Monday, February 8, 2010

School days....


Took a mental health day today and didn't go to any classes. I know I'm going to pay dearly for that, but I just didn't want to sit through lectures and such today. I was tired.

I should have used the time to take a nap before work, but I didn't. Instead I watched youtube interviews.



So calories for today.

Breakfast:
Peaches 'n cream oatmeal (130)

Lunch:
Tofu Miso Soup (35)
Coffee w/creamer (95 calories estimate. I had the coffee before I decided to skip class because I was out of diet soda and needed some caffeine =/)

Dinner:
Hamburger 'n Fries Pot Pie (340)

Grand Total: 570 calories!



That was one of my lowest days so far! I'm never really hungry at this point. I am finding though that I keep WANTING food more. Grrrr It's a damn good thing I got out of Pizza today. It was just one of those days where I would have had trouble stopping myself from eating EVERYTHING I ordered. I am sad that I missed the booze though. =/

I feel like I'm starting to fight against the current now, and I don't like it! I REALLY want to keep this weight loss up! When eating like this is habit again, I will be doing better. They say it takes 30 days to make a habit, so I should be doing better by approx. the 27th of this month. That can't come soon enough.

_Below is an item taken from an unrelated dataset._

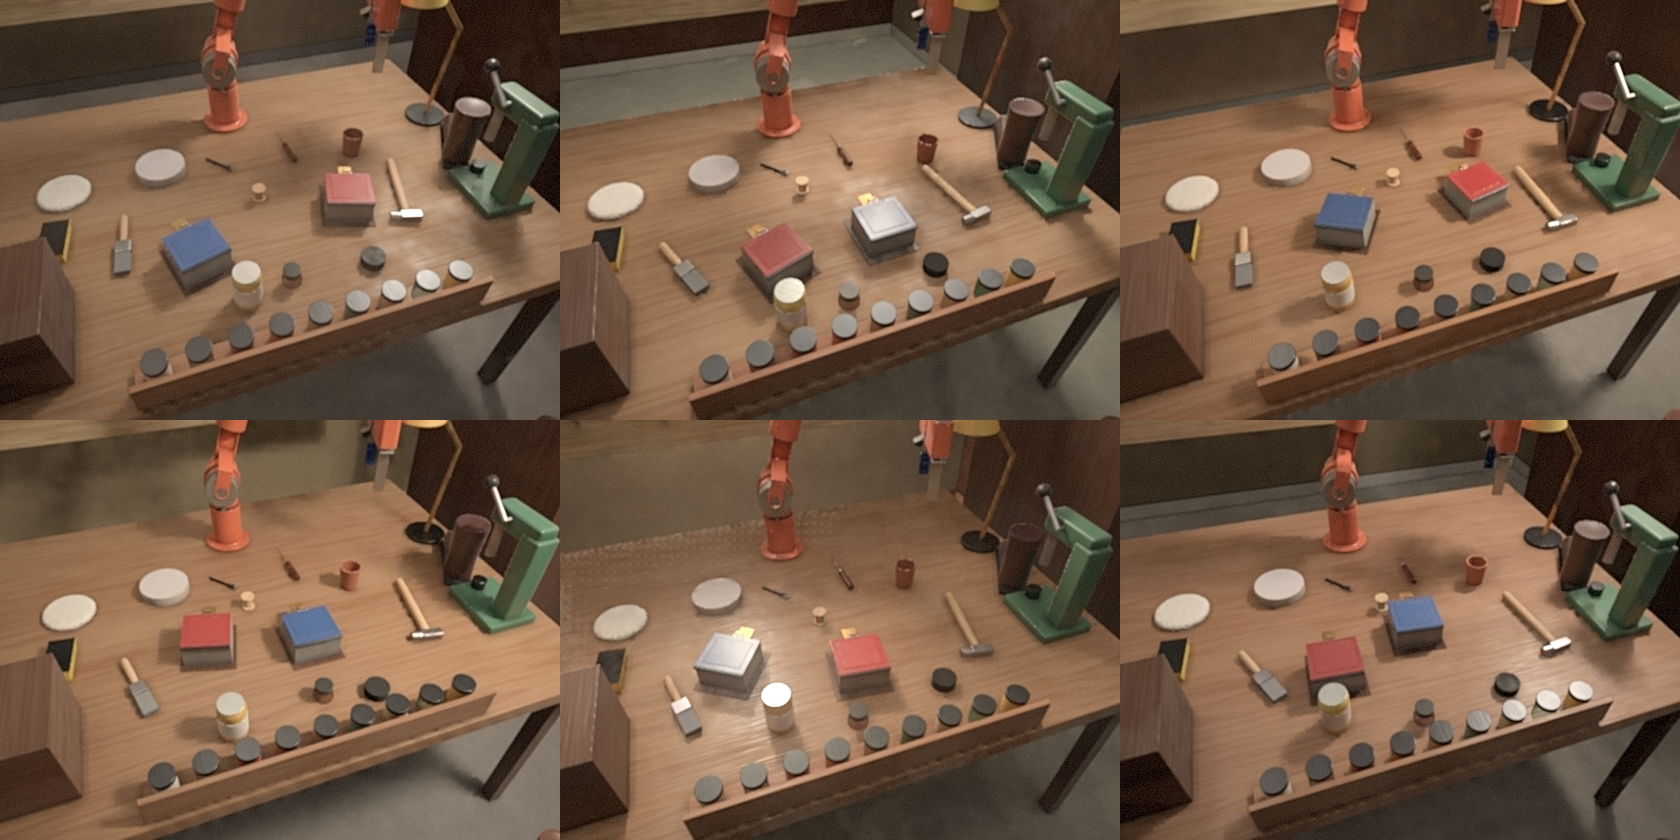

I keep wondering how much I'll lose. It's on my mind constantly. I need to get past that before my grades start slipping. I can NOT afford another bad semester.

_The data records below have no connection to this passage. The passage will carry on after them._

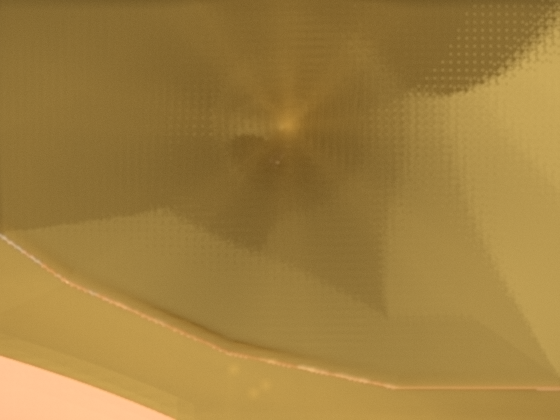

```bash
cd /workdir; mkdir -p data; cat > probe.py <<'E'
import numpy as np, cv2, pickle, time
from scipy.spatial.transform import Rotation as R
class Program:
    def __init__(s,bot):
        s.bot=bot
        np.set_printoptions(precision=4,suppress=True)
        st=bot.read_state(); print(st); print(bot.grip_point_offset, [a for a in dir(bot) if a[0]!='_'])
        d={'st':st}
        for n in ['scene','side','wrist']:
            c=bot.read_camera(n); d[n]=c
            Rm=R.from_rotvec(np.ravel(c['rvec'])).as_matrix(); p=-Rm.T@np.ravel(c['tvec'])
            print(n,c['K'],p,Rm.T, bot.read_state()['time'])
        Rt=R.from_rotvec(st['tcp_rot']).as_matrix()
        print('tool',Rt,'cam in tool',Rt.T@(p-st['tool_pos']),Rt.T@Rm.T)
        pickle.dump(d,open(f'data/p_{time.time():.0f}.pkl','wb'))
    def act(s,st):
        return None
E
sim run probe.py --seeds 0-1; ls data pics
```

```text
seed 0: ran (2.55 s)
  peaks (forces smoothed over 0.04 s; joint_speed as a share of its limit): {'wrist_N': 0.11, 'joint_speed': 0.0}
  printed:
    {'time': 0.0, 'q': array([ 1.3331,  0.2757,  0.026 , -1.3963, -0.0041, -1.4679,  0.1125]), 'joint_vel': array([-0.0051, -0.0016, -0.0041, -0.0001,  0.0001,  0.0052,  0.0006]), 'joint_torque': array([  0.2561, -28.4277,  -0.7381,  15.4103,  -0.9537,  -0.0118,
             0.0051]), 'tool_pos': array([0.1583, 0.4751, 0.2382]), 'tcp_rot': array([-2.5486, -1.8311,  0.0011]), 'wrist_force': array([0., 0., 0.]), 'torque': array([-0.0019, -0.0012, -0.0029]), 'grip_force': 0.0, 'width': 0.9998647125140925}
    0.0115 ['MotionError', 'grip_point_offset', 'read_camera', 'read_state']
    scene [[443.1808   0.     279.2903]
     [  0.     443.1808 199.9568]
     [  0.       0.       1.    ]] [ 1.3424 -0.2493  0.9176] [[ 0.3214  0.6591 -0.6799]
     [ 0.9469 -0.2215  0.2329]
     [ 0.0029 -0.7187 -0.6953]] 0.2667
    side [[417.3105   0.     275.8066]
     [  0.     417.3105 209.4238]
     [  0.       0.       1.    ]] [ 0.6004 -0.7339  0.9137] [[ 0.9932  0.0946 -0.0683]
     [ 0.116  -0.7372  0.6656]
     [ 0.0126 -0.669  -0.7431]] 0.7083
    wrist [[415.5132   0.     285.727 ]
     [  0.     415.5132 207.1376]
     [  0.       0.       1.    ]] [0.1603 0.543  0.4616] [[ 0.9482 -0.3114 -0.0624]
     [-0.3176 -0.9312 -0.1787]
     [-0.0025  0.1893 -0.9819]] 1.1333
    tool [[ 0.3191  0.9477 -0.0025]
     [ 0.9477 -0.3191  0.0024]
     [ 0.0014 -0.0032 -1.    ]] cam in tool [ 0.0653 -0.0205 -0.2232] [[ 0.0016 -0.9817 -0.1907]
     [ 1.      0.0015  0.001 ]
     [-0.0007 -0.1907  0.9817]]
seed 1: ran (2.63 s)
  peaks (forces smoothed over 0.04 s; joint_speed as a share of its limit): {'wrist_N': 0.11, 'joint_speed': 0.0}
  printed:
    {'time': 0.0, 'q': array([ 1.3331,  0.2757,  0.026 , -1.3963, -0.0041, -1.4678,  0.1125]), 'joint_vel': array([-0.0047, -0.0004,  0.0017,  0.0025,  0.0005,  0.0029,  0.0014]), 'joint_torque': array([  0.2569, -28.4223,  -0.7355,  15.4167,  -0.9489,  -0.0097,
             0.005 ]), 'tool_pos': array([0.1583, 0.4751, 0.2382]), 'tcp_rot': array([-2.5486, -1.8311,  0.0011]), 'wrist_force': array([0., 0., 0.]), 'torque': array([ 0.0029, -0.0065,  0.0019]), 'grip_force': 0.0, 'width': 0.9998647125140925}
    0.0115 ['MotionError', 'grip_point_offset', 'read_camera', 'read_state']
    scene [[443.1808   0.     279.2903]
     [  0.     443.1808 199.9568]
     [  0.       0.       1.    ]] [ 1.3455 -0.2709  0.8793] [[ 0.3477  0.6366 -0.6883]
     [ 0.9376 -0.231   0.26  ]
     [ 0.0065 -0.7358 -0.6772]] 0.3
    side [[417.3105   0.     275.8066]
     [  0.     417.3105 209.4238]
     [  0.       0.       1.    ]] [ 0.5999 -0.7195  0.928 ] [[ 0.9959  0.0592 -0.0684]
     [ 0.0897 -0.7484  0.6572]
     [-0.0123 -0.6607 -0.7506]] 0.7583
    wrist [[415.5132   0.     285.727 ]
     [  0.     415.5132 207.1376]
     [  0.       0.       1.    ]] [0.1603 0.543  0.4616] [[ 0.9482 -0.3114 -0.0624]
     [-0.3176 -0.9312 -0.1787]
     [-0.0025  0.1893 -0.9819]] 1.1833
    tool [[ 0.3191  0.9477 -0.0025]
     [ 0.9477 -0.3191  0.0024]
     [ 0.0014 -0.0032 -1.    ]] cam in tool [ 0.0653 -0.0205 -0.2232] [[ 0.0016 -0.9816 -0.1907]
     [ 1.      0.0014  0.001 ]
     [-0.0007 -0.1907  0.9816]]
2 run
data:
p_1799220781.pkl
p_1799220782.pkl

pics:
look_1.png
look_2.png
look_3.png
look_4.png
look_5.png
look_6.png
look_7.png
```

Well, guess that's about it. I'm prolly heading to bed early again tonight, so see you all in the morning =)

~Wendy

1 comment:

  1. Keep it up! Stay focused!! You can do it!!! It's ALLLLLLLL going to be worth it when you are skinny and gorgeous! Keep your eye on the prize! : ) If you ever find yourself wanting food like really really bad call a friend and talk to her or go to flickr and look at thinspo pictures, anything to get your mind off of it and it will eventually pass. Just wait it out! xoxo!